2018-10-04

Hechos para el amor

27 Domingo Ordinario - B

Génesis 2, 18-24
Salmo 127
Hebreos 2, 9-11
Marcos 10, 2-16

La primera lectura de este domingo es muy conocida: relata la creación de la mujer como culmen de la obra de Dios. Quizás por haberla oído tantas veces no reparamos en algunos aspectos que conviene notar. Recordemos, por supuesto, que el Génesis está escrito desde la perspectiva de un varón hebreo quinientos años antes de Cristo. Teniendo en cuenta ese trasfondo cultural, siempre podemos extraer una enseñanza atemporal que atraviesa los siglos y sigue vigente hoy.

Dios acaba de crear al hombre. Lo ha puesto en mitad del paraíso, con toda clase de plantas y animales, rodeado de belleza. Y, sin embargo, el hombre está solo. Toda la naturaleza no basta para llenar su corazón. Necesita a alguien semejante a él. Semejante y a la vez diferente. Y Dios crea a la mujer. Podemos imaginar la escena: Adán se despierta de su sueño y ve a Eva, radiante y hermosa. Y exclama con alborozo: ¡Esta sí! ¡Esta es carne de mi carne y sangre de mi sangre! Se llena de alegría porque ahora ya no está solo. Tiene una compañera, una amiga. Ahora su vida está completa.

Lo importante no es tanto el detalle anecdótico de la leyenda de la costilla. Es una forma de explicar que ambos, hombre y mujer, están llamados a ser una sola carne. Es decir, que el ser humano posee un impulso innato que lo lleva a la comunión con otros. Estamos hechos para el amor.

Este es el mensaje del Génesis. Somos criaturas hechas para el amor y la unión. Y así lo recoge Jesús en el evangelio. Es ley de vida, y es también ley de Dios: el hombre y la mujer dejarán su familia de nacimiento para unirse y formar una nueva familia. Y ambos serán uno. Porque en esta unión arraiga su máxima felicidad y plenitud.

Sin embargo, la voluntad de Dios es una cosa, y la vida real sobre esta tierra es otra. Los impulsos de bondad que hay en nuestro corazón se ven manchados y obstaculizados por mil cosas. Y así es como las relaciones humanas se complican, se enturbian y se vuelven conflictivas y, a veces, por desgracia, también violentas.
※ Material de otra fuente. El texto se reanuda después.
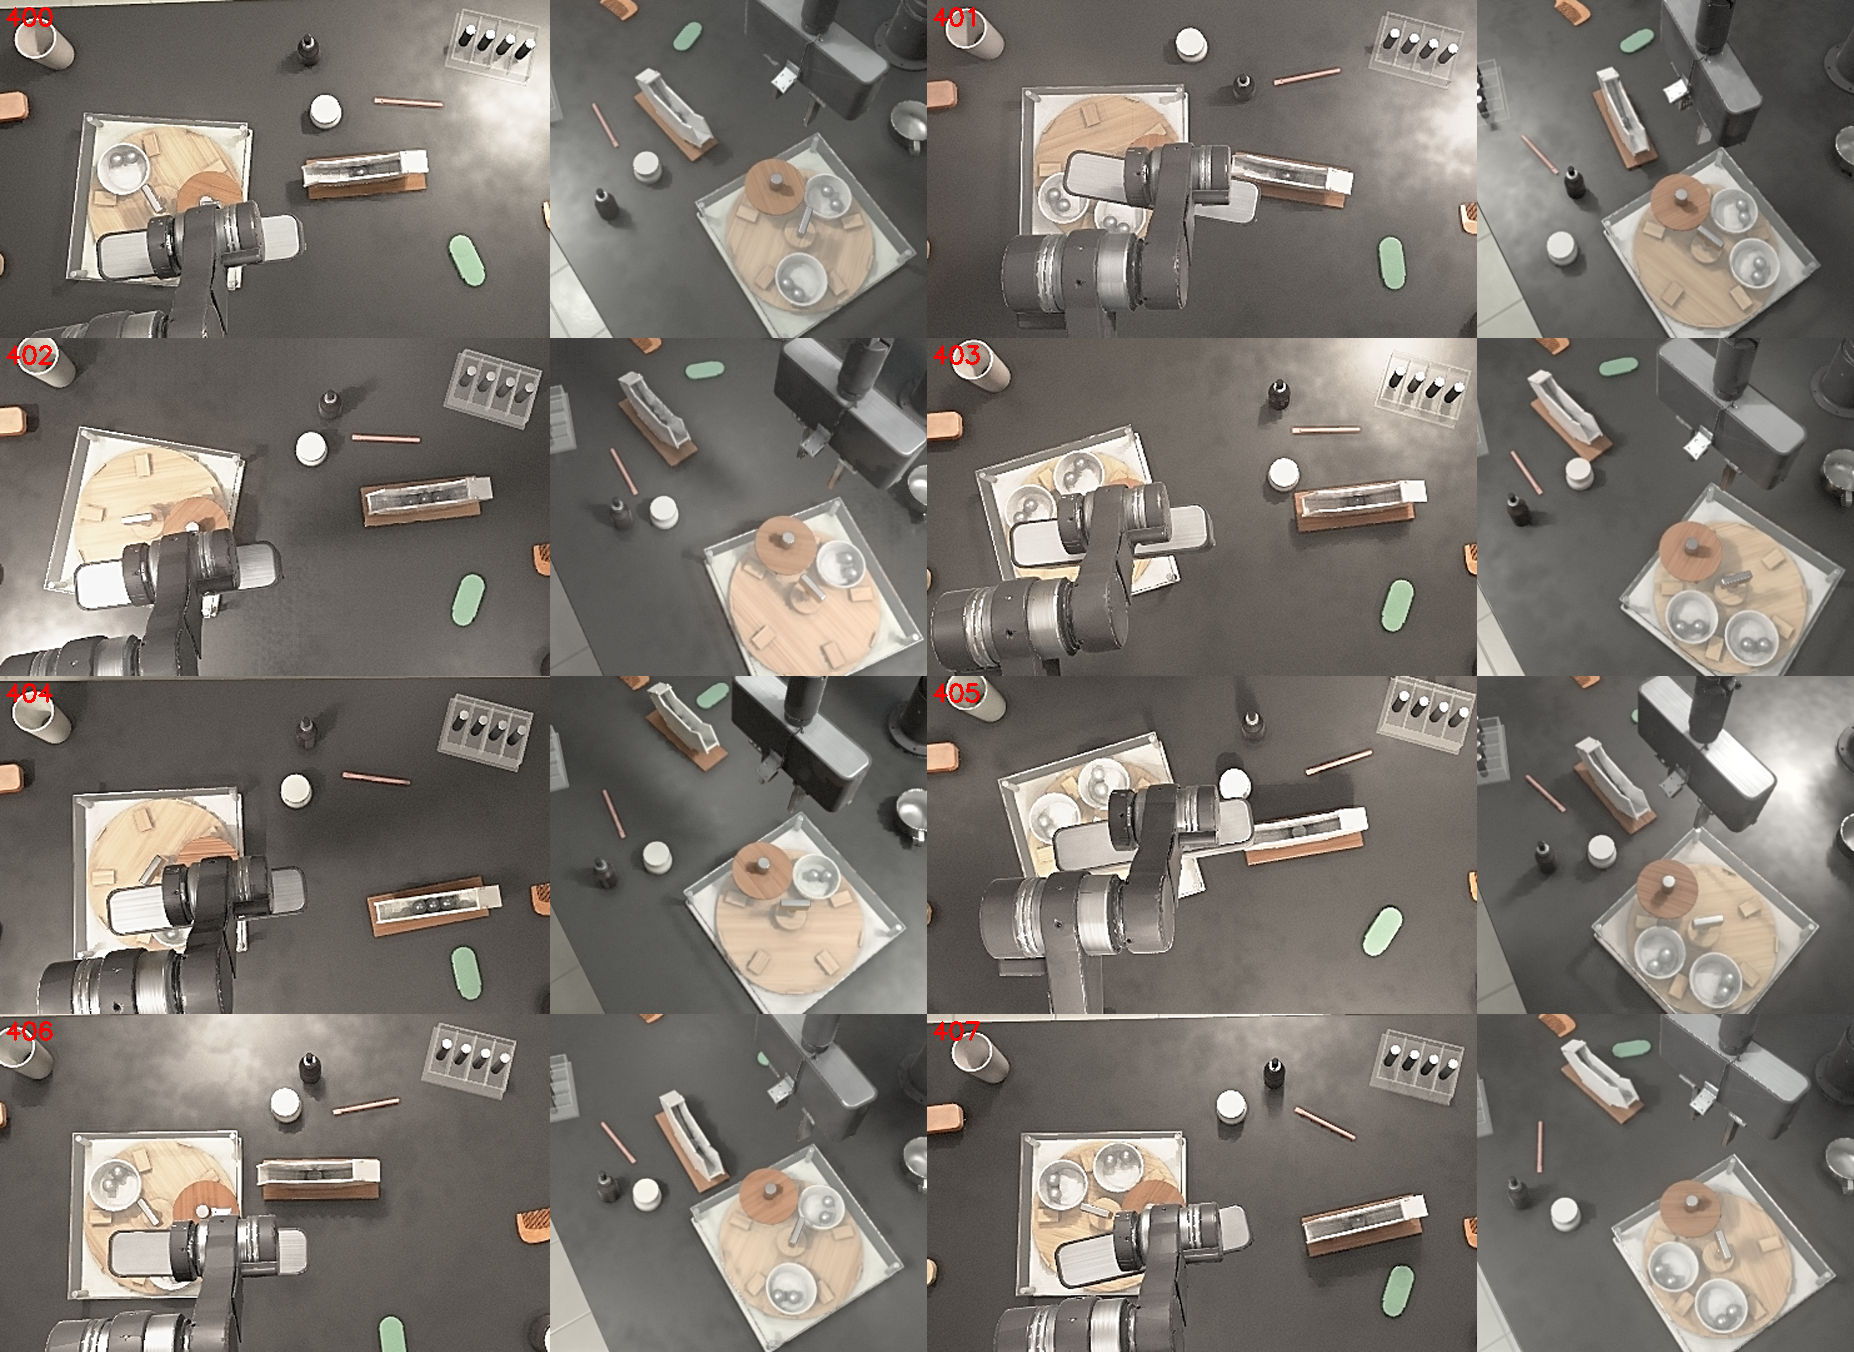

El amor original se convierte en un juego de poder y sumisión, en chantaje emocional y manipulaciones sutiles. Las familias, que deberían ser escuela de vida y cuna de amor, a menudo se ven contaminadas por estas trampas que empañan la felicidad y dificultan el crecimiento de las personas. Cuando la situación llega a ciertos límites, es necesaria una ley humana que regule ciertos conflictos. De ahí surgen las leyes sobre divorcios, separaciones y otros aspectos.

¿Por qué ocurre esto?  «Por vuestra dureza de corazón», dice Jesús. Por la obstinación que a veces nos ciega y nos encierra en nuestro propio egoísmo. Sólo vemos nuestros deseos, nuestro interés, nuestras aspiraciones, y dejamos de ver al otro como hermano y amigo. Se gestan las guerras a nivel familiar, social y mundial. Olvidamos que hemos sido hechos para el amor e invertimos cientos de recursos, tiempo y esfuerzo en la guerra. ¡Qué perdidos estamos!

Hemos olvidado lo esencial. Por eso Jesús dice que necesitamos volvernos como los niños. Ellos no han olvidado. Ellos, en su inocencia que los adultos nos empeñamos en manchar, todavía recuerdan qué es lo más importante. Los niños sufren cuando sus padres se separan. Pueden escuchar los motivos y racionalmente comprenderlo, pero la ruptura les deja una herida imborrable.

Los niños saben bien qué es lo que ansía nuestro corazón, qué nos hace verdaderamente felices. Es curioso cómo esta sabiduría innata que todos poseemos se va perdiendo a medida que nos hacemos adultos, más informados, con más experiencia, más curtidos y más llenos de todo tipo de conocimientos… pero quizás menos sabios. Cuando nos dejamos llevar por las mil y una razones que nos enfrentan a los demás, hemos perdido lo esencial. Jesús, como buen maestro, nos lo recuerda. Estamos hechos para el amor. Lo humano es la unión, el ayudarse, el sostenerse unos a otros. Lo más humano no es la competición sino la cooperación. Los niños lo saben… ¡No lo olvidemos!